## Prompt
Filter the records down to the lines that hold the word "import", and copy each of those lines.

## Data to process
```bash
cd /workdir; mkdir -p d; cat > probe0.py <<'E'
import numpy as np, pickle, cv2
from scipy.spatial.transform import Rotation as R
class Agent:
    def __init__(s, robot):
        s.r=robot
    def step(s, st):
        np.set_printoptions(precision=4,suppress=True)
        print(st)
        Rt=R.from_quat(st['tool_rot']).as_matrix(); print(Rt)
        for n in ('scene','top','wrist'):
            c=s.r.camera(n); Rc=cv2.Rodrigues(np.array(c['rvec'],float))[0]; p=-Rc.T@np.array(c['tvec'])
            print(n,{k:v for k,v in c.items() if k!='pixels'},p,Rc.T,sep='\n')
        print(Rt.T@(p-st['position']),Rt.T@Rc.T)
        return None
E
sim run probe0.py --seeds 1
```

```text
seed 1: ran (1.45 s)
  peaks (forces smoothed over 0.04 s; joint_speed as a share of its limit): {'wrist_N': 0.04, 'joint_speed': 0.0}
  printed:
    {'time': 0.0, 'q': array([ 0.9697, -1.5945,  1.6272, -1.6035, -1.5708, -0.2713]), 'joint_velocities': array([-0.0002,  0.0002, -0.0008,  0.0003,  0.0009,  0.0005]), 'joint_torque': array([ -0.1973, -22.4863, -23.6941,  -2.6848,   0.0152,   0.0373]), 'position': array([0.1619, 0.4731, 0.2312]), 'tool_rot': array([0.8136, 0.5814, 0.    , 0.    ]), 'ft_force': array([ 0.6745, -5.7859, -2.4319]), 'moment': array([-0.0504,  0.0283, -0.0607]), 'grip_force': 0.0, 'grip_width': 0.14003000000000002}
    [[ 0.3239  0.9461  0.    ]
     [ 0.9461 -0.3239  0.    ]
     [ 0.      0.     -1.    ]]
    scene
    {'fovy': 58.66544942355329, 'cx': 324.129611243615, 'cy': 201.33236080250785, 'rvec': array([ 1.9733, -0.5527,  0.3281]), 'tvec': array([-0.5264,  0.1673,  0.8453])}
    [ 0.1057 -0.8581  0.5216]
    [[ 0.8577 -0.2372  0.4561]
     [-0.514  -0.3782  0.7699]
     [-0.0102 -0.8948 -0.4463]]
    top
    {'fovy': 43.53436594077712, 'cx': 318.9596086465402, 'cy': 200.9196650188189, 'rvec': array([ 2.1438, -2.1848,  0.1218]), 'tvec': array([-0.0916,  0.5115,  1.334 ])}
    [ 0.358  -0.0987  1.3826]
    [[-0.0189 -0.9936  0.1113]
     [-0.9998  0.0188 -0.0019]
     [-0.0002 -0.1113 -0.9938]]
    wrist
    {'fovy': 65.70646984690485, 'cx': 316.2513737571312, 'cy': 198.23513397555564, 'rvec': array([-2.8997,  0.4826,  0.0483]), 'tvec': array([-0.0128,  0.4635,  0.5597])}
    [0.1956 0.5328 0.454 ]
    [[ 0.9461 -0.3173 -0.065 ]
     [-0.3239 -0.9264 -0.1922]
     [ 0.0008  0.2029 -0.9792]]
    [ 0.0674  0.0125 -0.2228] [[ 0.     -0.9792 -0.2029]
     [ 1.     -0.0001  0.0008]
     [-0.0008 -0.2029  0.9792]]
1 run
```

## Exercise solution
import numpy as np, pickle, cv2
from scipy.spatial.transform import Rotation as R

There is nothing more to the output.